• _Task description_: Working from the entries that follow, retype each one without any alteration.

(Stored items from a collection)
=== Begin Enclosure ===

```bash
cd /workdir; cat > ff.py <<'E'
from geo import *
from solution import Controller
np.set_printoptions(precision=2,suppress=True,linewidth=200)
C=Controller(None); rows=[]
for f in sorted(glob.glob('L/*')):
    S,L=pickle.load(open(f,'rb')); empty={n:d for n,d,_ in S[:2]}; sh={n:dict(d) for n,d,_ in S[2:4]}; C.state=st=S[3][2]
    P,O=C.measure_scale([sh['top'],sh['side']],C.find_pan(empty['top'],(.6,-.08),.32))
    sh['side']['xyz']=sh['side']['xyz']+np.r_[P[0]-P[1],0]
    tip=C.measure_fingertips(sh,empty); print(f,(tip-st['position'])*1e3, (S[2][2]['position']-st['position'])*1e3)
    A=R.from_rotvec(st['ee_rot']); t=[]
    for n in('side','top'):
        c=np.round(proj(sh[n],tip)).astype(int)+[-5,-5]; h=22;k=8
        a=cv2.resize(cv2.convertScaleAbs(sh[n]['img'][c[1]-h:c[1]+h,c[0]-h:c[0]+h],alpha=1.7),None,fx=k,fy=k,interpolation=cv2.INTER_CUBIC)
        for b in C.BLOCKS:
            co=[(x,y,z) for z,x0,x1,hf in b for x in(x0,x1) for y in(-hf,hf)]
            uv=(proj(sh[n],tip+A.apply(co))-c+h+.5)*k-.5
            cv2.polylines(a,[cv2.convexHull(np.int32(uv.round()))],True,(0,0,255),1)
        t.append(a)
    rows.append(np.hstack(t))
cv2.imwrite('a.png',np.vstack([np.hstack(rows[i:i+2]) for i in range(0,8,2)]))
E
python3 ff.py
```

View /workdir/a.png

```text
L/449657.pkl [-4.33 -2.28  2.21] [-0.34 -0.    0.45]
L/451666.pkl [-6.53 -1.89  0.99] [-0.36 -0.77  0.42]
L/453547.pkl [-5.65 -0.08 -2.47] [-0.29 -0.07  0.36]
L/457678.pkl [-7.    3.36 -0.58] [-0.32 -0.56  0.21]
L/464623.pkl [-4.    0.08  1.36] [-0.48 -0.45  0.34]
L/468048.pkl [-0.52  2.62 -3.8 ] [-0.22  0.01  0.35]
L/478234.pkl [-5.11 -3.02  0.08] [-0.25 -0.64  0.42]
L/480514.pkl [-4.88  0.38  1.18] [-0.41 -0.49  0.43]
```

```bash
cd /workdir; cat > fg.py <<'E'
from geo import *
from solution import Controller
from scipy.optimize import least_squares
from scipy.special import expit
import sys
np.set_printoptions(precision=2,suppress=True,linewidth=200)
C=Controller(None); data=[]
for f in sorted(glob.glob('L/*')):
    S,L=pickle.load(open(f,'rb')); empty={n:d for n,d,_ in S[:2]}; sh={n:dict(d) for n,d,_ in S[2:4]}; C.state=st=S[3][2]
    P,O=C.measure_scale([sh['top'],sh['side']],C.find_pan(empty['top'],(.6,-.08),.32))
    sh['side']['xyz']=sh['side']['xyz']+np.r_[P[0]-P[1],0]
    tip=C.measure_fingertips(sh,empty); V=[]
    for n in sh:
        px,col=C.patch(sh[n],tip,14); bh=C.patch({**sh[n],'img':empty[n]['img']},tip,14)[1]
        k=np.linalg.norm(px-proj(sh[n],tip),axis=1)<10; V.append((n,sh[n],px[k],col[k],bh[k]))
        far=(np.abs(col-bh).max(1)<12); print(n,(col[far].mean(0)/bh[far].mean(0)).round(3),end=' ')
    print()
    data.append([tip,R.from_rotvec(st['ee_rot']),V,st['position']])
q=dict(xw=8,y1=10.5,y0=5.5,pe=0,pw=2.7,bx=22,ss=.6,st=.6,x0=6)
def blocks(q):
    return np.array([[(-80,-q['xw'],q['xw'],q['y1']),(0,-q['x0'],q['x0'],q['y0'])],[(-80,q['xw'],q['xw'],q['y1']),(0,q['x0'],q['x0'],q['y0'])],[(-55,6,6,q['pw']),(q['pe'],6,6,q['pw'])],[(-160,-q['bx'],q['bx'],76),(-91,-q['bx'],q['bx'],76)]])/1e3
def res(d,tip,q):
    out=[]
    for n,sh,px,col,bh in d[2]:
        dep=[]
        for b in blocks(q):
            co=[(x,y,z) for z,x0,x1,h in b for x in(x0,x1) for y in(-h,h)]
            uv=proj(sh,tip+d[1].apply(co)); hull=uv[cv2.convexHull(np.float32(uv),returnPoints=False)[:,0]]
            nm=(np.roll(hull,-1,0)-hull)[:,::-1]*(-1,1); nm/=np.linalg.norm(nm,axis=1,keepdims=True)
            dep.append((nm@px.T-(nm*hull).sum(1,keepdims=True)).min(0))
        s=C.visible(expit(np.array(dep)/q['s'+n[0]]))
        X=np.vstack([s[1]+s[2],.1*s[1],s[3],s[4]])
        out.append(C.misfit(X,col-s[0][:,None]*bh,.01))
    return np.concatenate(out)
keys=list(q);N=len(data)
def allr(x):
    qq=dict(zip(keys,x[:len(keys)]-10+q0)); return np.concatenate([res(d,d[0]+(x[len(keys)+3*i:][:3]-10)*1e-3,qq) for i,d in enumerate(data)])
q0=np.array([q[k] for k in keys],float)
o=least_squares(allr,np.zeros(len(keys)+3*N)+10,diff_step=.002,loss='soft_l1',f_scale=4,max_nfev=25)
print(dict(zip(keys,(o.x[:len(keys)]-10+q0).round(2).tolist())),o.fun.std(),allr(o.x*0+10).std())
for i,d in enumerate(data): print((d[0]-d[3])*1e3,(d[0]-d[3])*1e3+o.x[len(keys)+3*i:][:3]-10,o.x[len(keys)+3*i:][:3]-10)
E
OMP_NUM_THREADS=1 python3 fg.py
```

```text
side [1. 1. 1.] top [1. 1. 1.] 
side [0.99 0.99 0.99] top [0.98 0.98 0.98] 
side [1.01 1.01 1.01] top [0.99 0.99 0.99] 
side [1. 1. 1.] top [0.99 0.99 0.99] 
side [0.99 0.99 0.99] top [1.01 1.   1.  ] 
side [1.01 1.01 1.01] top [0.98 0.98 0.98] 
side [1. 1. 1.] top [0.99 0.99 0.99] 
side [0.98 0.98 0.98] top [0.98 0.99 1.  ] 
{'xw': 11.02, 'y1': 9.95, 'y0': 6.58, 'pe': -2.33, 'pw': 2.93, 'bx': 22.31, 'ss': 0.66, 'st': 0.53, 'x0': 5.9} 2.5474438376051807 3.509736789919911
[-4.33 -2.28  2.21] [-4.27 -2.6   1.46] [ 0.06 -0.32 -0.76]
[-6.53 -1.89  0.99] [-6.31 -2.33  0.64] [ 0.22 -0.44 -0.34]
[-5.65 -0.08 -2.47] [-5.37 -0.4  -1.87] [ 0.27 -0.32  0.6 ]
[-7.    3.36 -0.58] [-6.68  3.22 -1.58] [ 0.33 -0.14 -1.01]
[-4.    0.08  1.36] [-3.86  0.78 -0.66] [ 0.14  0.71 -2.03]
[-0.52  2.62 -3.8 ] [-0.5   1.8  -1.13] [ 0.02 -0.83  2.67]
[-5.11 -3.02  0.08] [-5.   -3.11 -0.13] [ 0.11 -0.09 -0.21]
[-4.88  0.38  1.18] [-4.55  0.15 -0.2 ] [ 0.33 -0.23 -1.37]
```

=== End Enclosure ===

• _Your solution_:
```bash
cd /workdir; cat > ff.py <<'E'
from geo import *
from solution import Controller
np.set_printoptions(precision=2,suppress=True,linewidth=200)
C=Controller(None); rows=[]
for f in sorted(glob.glob('L/*')):
    S,L=pickle.load(open(f,'rb')); empty={n:d for n,d,_ in S[:2]}; sh={n:dict(d) for n,d,_ in S[2:4]}; C.state=st=S[3][2]
    P,O=C.measure_scale([sh['top'],sh['side']],C.find_pan(empty['top'],(.6,-.08),.32))
    sh['side']['xyz']=sh['side']['xyz']+np.r_[P[0]-P[1],0]
    tip=C.measure_fingertips(sh,empty); print(f,(tip-st['position'])*1e3, (S[2][2]['position']-st['position'])*1e3)
    A=R.from_rotvec(st['ee_rot']); t=[]
    for n in('side','top'):
        c=np.round(proj(sh[n],tip)).astype(int)+[-5,-5]; h=22;k=8
        a=cv2.resize(cv2.convertScaleAbs(sh[n]['img'][c[1]-h:c[1]+h,c[0]-h:c[0]+h],alpha=1.7),None,fx=k,fy=k,interpolation=cv2.INTER_CUBIC)
        for b in C.BLOCKS:
            co=[(x,y,z) for z,x0,x1,hf in b for x in(x0,x1) for y in(-hf,hf)]
            uv=(proj(sh[n],tip+A.apply(co))-c+h+.5)*k-.5
            cv2.polylines(a,[cv2.convexHull(np.int32(uv.round()))],True,(0,0,255),1)
        t.append(a)
    rows.append(np.hstack(t))
cv2.imwrite('a.png',np.vstack([np.hstack(rows[i:i+2]) for i in range(0,8,2)]))
E
python3 ff.py
```

View /workdir/a.png

```text
L/449657.pkl [-4.33 -2.28  2.21] [-0.34 -0.    0.45]
L/451666.pkl [-6.53 -1.89  0.99] [-0.36 -0.77  0.42]
L/453547.pkl [-5.65 -0.08 -2.47] [-0.29 -0.07  0.36]
L/457678.pkl [-7.    3.36 -0.58] [-0.32 -0.56  0.21]
L/464623.pkl [-4.    0.08  1.36] [-0.48 -0.45  0.34]
L/468048.pkl [-0.52  2.62 -3.8 ] [-0.22  0.01  0.35]
L/478234.pkl [-5.11 -3.02  0.08] [-0.25 -0.64  0.42]
L/480514.pkl [-4.88  0.38  1.18] [-0.41 -0.49  0.43]
```

```bash
cd /workdir; cat > fg.py <<'E'
from geo import *
from solution import Controller
from scipy.optimize import least_squares
from scipy.special import expit
import sys
np.set_printoptions(precision=2,suppress=True,linewidth=200)
C=Controller(None); data=[]
for f in sorted(glob.glob('L/*')):
    S,L=pickle.load(open(f,'rb')); empty={n:d for n,d,_ in S[:2]}; sh={n:dict(d) for n,d,_ in S[2:4]}; C.state=st=S[3][2]
    P,O=C.measure_scale([sh['top'],sh['side']],C.find_pan(empty['top'],(.6,-.08),.32))
    sh['side']['xyz']=sh['side']['xyz']+np.r_[P[0]-P[1],0]
    tip=C.measure_fingertips(sh,empty); V=[]
    for n in sh:
        px,col=C.patch(sh[n],tip,14); bh=C.patch({**sh[n],'img':empty[n]['img']},tip,14)[1]
        k=np.linalg.norm(px-proj(sh[n],tip),axis=1)<10; V.append((n,sh[n],px[k],col[k],bh[k]))
        far=(np.abs(col-bh).max(1)<12); print(n,(col[far].mean(0)/bh[far].mean(0)).round(3),end=' ')
    print()
    data.append([tip,R.from_rotvec(st['ee_rot']),V,st['position']])
q=dict(xw=8,y1=10.5,y0=5.5,pe=0,pw=2.7,bx=22,ss=.6,st=.6,x0=6)
def blocks(q):
    return np.array([[(-80,-q['xw'],q['xw'],q['y1']),(0,-q['x0'],q['x0'],q['y0'])],[(-80,q['xw'],q['xw'],q['y1']),(0,q['x0'],q['x0'],q['y0'])],[(-55,6,6,q['pw']),(q['pe'],6,6,q['pw'])],[(-160,-q['bx'],q['bx'],76),(-91,-q['bx'],q['bx'],76)]])/1e3
def res(d,tip,q):
    out=[]
    for n,sh,px,col,bh in d[2]:
        dep=[]
        for b in blocks(q):
            co=[(x,y,z) for z,x0,x1,h in b for x in(x0,x1) for y in(-h,h)]
            uv=proj(sh,tip+d[1].apply(co)); hull=uv[cv2.convexHull(np.float32(uv),returnPoints=False)[:,0]]
            nm=(np.roll(hull,-1,0)-hull)[:,::-1]*(-1,1); nm/=np.linalg.norm(nm,axis=1,keepdims=True)
            dep.append((nm@px.T-(nm*hull).sum(1,keepdims=True)).min(0))
        s=C.visible(expit(np.array(dep)/q['s'+n[0]]))
        X=np.vstack([s[1]+s[2],.1*s[1],s[3],s[4]])
        out.append(C.misfit(X,col-s[0][:,None]*bh,.01))
    return np.concatenate(out)
keys=list(q);N=len(data)
def allr(x):
    qq=dict(zip(keys,x[:len(keys)]-10+q0)); return np.concatenate([res(d,d[0]+(x[len(keys)+3*i:][:3]-10)*1e-3,qq) for i,d in enumerate(data)])
q0=np.array([q[k] for k in keys],float)
o=least_squares(allr,np.zeros(len(keys)+3*N)+10,diff_step=.002,loss='soft_l1',f_scale=4,max_nfev=25)
print(dict(zip(keys,(o.x[:len(keys)]-10+q0).round(2).tolist())),o.fun.std(),allr(o.x*0+10).std())
for i,d in enumerate(data): print((d[0]-d[3])*1e3,(d[0]-d[3])*1e3+o.x[len(keys)+3*i:][:3]-10,o.x[len(keys)+3*i:][:3]-10)
E
OMP_NUM_THREADS=1 python3 fg.py
```

```text
side [1. 1. 1.] top [1. 1. 1.] 
side [0.99 0.99 0.99] top [0.98 0.98 0.98] 
side [1.01 1.01 1.01] top [0.99 0.99 0.99] 
side [1. 1. 1.] top [0.99 0.99 0.99] 
side [0.99 0.99 0.99] top [1.01 1.   1.  ] 
side [1.01 1.01 1.01] top [0.98 0.98 0.98] 
side [1. 1. 1.] top [0.99 0.99 0.99] 
side [0.98 0.98 0.98] top [0.98 0.99 1.  ] 
{'xw': 11.02, 'y1': 9.95, 'y0': 6.58, 'pe': -2.33, 'pw': 2.93, 'bx': 22.31, 'ss': 0.66, 'st': 0.53, 'x0': 5.9} 2.5474438376051807 3.509736789919911
[-4.33 -2.28  2.21] [-4.27 -2.6   1.46] [ 0.06 -0.32 -0.76]
[-6.53 -1.89  0.99] [-6.31 -2.33  0.64] [ 0.22 -0.44 -0.34]
[-5.65 -0.08 -2.47] [-5.37 -0.4  -1.87] [ 0.27 -0.32  0.6 ]
[-7.    3.36 -0.58] [-6.68  3.22 -1.58] [ 0.33 -0.14 -1.01]
[-4.    0.08  1.36] [-3.86  0.78 -0.66] [ 0.14  0.71 -2.03]
[-0.52  2.62 -3.8 ] [-0.5   1.8  -1.13] [ 0.02 -0.83  2.67]
[-5.11 -3.02  0.08] [-5.   -3.11 -0.13] [ 0.11 -0.09 -0.21]
[-4.88  0.38  1.18] [-4.55  0.15 -0.2 ] [ 0.33 -0.23 -1.37]
```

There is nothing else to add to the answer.